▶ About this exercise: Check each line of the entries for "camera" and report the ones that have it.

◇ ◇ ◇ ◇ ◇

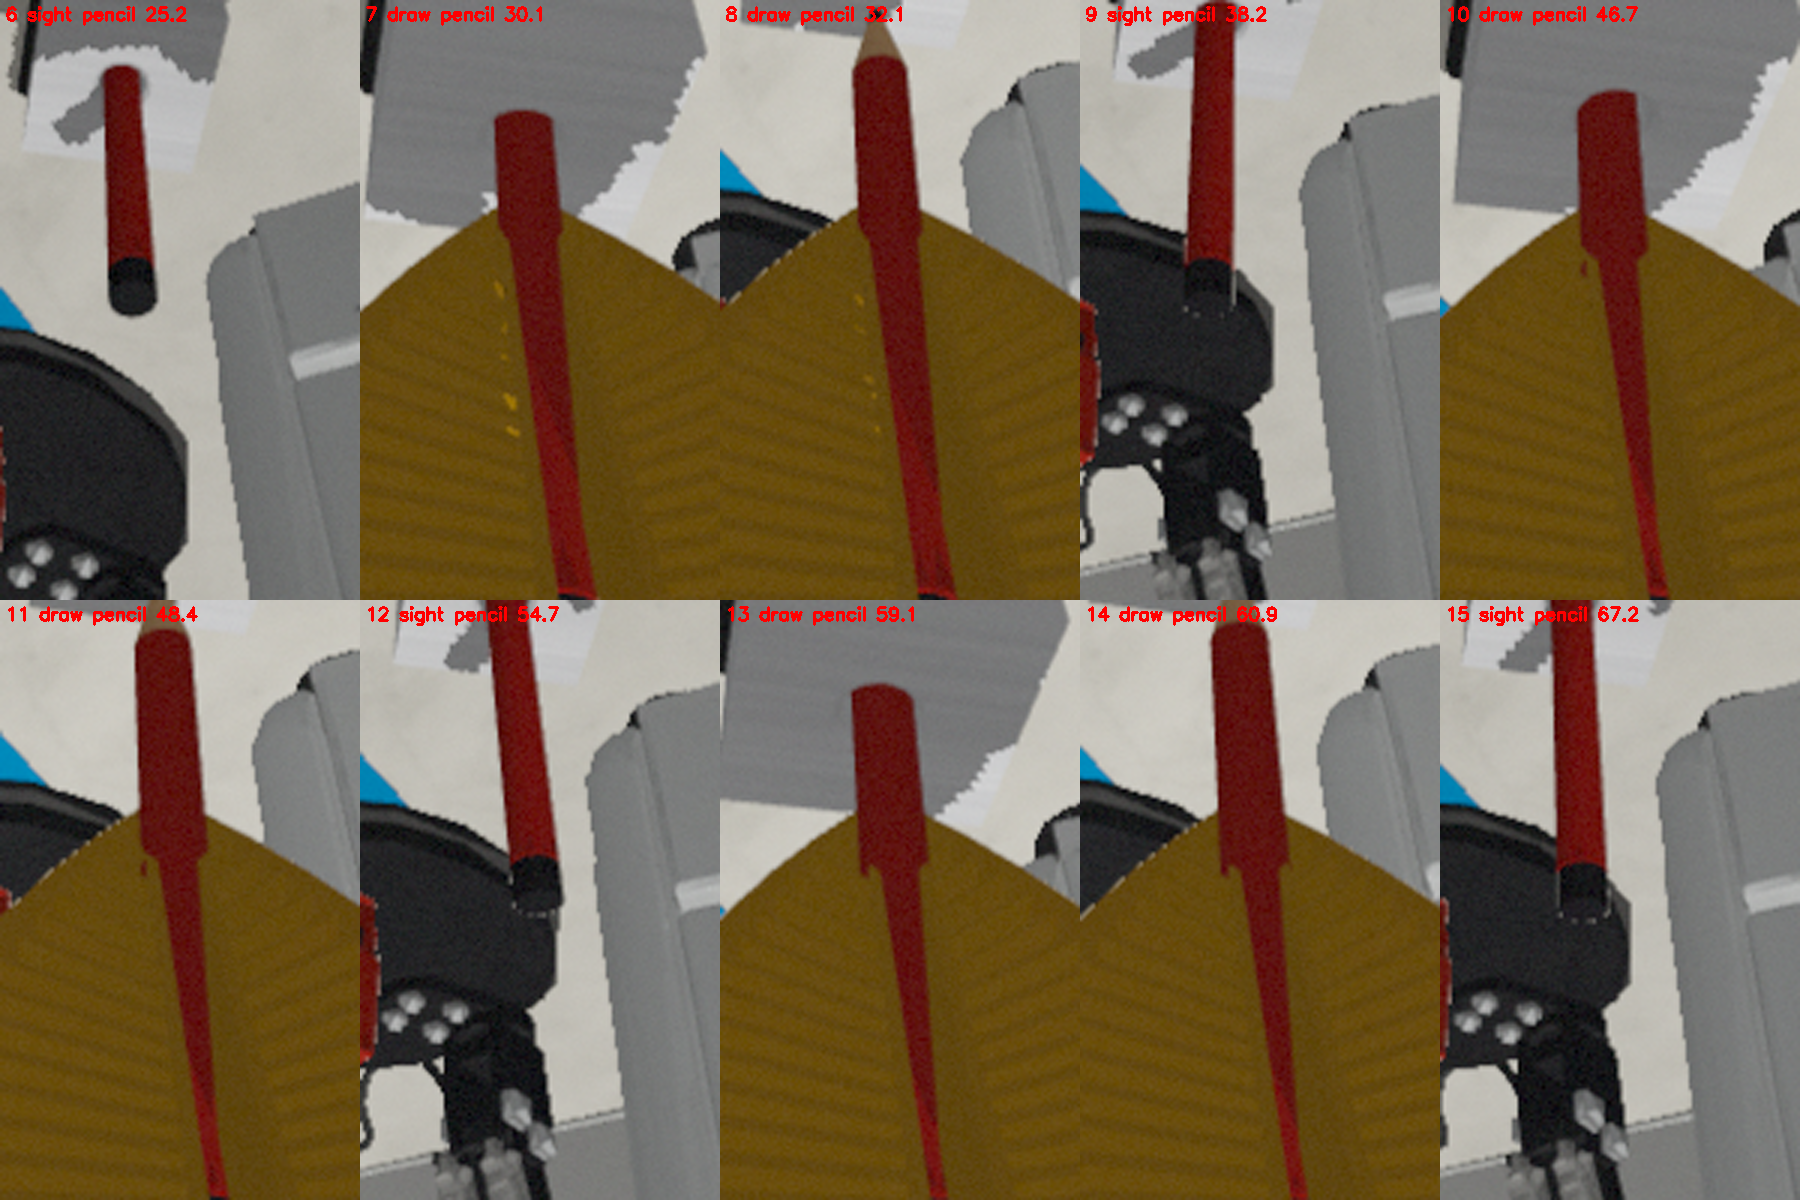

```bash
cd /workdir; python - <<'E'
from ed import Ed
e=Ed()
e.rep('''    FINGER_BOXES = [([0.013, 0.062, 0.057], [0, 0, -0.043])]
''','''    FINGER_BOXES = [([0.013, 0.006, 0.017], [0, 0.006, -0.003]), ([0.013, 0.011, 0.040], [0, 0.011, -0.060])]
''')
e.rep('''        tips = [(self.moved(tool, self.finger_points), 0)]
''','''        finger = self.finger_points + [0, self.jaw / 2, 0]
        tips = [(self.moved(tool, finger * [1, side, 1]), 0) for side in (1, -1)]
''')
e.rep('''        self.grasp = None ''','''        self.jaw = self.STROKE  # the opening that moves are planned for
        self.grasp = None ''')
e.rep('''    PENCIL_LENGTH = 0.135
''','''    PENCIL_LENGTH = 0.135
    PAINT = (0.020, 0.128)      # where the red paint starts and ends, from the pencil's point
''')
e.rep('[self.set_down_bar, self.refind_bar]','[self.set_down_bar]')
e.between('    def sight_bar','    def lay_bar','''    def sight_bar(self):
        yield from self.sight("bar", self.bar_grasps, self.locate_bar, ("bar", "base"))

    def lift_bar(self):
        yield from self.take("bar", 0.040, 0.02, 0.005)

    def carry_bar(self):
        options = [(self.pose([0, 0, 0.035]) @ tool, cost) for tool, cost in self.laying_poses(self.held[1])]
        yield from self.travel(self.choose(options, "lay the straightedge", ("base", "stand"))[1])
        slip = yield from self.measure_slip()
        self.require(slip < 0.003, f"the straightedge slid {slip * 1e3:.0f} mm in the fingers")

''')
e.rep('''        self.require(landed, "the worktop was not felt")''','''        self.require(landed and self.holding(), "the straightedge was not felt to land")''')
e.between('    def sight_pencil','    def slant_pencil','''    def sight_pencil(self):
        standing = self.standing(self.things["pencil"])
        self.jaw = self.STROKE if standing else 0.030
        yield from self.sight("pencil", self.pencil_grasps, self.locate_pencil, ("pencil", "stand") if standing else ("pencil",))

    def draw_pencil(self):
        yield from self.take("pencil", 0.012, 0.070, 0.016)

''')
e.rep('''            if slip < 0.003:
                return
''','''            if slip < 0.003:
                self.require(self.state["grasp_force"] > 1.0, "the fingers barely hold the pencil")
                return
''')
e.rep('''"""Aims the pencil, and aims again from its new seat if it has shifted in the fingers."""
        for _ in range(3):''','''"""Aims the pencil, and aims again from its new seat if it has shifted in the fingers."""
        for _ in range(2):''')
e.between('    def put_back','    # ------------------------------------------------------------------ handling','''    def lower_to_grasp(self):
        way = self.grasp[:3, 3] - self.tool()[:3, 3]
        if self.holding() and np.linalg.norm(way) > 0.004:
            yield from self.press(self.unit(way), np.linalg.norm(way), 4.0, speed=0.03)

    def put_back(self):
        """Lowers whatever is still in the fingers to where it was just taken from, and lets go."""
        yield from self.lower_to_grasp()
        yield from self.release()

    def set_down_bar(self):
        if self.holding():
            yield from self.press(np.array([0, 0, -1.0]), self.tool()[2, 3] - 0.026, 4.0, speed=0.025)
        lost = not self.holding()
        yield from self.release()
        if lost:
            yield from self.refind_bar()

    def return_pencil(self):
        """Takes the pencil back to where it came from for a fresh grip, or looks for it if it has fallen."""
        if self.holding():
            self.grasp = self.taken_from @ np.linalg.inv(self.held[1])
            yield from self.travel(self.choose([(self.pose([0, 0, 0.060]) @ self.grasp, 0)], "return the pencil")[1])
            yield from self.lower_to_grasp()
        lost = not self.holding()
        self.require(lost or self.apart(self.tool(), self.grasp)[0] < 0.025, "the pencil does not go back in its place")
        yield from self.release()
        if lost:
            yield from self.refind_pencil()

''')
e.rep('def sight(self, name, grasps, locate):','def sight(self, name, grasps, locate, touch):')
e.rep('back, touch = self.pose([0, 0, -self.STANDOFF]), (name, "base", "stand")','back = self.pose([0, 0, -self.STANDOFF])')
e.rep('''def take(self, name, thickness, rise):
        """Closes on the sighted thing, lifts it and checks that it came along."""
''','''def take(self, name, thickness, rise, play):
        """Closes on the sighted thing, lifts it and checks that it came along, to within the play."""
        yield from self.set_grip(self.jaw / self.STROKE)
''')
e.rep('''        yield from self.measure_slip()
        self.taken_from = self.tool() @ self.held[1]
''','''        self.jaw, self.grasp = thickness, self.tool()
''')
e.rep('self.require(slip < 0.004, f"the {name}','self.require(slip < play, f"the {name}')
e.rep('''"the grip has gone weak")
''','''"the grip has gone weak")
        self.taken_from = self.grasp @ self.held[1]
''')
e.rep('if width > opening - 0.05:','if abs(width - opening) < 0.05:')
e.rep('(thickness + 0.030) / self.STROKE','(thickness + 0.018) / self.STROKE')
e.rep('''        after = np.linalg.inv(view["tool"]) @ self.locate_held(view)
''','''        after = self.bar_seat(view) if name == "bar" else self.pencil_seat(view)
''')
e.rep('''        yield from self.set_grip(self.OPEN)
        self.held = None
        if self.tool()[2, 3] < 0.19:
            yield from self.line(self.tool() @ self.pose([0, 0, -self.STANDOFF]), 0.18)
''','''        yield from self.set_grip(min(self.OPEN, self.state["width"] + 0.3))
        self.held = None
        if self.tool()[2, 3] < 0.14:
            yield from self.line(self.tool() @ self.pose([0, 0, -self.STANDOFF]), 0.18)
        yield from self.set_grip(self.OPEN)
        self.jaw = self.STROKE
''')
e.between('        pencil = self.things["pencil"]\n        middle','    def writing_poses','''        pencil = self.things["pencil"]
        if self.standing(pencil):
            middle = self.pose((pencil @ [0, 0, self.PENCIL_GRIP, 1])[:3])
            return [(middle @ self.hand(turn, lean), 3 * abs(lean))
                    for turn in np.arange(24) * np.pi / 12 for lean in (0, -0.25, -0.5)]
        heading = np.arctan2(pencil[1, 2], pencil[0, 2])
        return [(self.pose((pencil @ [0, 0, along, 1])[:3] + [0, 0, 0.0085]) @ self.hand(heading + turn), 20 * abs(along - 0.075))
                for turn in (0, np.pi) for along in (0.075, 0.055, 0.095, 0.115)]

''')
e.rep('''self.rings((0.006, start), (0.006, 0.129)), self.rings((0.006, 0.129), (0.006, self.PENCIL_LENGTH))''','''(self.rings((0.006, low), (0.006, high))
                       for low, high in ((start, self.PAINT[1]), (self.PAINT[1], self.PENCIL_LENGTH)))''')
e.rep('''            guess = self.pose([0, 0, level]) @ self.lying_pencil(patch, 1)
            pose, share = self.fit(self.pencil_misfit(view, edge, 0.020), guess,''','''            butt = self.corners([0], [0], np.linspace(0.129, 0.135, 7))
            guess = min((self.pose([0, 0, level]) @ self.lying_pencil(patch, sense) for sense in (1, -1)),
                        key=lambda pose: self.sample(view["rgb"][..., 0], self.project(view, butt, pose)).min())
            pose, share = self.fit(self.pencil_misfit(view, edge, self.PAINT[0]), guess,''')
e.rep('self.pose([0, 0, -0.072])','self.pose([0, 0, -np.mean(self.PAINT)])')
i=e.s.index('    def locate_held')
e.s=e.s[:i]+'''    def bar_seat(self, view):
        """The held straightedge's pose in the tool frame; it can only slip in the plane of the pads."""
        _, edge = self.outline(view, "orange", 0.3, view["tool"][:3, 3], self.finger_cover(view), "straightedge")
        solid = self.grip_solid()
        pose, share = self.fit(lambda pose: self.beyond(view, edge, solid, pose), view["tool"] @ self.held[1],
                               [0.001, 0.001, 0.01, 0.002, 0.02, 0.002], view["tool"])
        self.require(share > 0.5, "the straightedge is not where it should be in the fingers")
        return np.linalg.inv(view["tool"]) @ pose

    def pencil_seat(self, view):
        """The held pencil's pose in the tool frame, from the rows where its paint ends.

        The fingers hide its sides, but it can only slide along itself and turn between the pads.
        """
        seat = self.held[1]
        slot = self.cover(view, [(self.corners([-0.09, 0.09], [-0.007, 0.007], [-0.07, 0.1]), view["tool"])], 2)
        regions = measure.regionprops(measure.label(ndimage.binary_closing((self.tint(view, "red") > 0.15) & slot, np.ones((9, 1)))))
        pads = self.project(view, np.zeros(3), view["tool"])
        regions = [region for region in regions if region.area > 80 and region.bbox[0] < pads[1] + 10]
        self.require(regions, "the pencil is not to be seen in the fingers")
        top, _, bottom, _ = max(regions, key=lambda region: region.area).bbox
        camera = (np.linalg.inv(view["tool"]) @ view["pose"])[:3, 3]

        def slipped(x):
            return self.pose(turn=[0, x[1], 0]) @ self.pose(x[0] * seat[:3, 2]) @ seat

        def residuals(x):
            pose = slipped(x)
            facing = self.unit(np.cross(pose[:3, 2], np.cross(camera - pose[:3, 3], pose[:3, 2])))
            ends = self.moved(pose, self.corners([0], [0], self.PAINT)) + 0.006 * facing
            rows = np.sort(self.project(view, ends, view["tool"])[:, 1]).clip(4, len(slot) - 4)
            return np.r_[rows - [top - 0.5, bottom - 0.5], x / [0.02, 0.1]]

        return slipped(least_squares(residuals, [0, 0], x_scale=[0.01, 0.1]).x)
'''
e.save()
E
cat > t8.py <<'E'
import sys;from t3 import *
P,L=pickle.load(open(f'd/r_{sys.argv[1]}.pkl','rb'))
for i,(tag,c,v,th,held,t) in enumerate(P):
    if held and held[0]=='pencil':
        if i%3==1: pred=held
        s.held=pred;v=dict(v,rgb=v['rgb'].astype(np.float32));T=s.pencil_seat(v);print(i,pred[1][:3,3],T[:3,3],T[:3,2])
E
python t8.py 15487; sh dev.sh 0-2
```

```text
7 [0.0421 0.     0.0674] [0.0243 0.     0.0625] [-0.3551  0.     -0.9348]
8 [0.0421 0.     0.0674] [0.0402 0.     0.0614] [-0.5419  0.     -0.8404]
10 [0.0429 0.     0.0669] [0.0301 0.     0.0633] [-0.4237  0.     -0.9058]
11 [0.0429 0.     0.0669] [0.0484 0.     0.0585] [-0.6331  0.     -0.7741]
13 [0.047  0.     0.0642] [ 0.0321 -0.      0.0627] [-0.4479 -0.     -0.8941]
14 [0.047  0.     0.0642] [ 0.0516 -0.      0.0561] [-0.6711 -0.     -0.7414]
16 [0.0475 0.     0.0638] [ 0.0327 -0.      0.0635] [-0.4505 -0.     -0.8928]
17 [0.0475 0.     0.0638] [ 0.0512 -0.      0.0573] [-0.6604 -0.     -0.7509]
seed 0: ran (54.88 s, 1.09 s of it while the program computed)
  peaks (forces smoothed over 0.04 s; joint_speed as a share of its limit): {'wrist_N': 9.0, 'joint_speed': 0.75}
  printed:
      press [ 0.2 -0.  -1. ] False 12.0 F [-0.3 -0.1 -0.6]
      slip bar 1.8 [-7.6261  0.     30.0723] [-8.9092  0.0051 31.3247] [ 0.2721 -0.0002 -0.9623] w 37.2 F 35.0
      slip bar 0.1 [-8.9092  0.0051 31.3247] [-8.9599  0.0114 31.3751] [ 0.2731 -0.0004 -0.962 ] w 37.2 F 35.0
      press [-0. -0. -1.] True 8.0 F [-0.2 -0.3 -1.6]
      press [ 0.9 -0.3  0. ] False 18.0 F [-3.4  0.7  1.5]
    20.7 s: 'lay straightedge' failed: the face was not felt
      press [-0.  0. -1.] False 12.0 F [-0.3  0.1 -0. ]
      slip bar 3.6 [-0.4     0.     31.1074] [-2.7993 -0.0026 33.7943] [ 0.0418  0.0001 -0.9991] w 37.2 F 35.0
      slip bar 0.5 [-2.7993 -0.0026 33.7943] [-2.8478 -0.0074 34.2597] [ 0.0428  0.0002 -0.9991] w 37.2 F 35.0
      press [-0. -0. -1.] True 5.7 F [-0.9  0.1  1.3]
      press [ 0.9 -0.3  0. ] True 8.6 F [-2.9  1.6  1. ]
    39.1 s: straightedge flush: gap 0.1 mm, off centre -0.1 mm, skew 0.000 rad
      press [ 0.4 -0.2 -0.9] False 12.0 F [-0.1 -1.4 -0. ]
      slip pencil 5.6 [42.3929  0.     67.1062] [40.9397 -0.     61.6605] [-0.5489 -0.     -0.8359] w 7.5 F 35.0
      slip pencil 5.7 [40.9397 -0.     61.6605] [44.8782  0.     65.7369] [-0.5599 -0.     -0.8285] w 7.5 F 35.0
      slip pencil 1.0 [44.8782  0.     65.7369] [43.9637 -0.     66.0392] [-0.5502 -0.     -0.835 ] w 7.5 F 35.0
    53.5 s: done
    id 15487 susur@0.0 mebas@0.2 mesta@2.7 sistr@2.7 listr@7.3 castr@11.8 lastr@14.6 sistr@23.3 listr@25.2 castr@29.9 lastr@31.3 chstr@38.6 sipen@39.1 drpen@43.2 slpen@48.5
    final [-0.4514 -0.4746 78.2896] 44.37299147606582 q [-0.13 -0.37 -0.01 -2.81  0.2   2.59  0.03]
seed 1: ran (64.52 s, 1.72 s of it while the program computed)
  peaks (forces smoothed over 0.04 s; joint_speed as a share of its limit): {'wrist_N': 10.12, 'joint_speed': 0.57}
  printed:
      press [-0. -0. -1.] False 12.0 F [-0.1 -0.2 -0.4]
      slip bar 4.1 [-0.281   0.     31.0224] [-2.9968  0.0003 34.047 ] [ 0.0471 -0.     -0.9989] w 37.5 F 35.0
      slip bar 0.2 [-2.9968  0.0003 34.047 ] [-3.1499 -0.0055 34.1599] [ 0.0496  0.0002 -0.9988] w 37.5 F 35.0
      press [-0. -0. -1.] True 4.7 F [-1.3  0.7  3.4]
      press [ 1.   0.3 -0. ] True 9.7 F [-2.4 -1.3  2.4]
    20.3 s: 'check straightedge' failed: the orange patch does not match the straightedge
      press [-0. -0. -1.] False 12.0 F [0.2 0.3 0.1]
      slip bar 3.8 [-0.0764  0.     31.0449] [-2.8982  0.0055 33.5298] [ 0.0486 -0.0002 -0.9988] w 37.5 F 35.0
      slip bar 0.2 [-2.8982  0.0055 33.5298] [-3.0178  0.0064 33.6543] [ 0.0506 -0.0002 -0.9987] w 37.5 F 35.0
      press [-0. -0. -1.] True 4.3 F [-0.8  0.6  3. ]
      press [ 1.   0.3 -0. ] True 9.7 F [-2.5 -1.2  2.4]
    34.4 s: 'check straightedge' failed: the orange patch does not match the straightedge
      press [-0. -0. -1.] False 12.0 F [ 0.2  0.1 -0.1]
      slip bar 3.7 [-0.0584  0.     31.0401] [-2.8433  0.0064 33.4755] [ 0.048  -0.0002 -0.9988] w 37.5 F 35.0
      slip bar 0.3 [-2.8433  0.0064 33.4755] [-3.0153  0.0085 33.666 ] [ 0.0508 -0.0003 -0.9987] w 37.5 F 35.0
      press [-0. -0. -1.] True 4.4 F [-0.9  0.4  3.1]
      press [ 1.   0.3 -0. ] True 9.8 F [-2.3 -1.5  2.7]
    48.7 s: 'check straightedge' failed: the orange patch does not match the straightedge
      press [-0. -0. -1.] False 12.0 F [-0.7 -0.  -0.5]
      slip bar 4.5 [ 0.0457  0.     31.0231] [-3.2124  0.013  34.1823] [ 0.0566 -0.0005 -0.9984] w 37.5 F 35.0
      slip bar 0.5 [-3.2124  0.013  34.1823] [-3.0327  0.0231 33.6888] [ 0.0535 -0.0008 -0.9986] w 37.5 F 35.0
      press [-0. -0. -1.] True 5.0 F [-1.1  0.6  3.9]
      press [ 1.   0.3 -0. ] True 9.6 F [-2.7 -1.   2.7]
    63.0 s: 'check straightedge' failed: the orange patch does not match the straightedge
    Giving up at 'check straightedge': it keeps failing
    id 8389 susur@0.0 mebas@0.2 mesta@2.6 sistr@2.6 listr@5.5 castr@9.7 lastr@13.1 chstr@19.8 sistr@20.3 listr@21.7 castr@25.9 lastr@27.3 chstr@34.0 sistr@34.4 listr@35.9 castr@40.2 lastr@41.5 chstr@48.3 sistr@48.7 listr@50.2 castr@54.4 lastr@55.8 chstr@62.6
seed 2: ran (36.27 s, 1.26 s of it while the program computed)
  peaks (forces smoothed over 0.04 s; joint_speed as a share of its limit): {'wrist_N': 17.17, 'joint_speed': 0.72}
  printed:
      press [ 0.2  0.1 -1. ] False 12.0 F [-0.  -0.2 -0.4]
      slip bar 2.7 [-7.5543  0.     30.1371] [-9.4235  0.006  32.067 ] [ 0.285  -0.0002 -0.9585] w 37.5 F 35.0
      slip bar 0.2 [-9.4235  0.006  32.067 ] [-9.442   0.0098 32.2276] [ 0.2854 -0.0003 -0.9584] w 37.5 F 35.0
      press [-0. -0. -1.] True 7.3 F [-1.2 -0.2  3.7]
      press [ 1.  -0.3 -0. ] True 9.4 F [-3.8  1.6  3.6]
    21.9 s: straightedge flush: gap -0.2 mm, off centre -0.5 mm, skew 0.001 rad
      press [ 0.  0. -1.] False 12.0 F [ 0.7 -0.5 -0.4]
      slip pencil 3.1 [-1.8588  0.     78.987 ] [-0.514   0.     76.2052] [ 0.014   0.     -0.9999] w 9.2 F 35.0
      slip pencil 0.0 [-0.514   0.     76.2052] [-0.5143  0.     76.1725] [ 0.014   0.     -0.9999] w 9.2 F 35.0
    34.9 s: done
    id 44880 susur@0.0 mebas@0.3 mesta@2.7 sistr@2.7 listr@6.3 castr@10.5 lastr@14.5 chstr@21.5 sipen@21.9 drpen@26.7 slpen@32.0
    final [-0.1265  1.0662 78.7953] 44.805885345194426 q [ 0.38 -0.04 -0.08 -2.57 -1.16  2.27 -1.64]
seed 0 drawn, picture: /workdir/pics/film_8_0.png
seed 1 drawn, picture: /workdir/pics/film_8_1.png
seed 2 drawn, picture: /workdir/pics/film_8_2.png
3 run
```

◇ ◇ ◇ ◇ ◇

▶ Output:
        camera = (np.linalg.inv(view["tool"]) @ view["pose"])[:3, 3]
            facing = self.unit(np.cross(pose[:3, 2], np.cross(camera - pose[:3, 3], pose[:3, 2])))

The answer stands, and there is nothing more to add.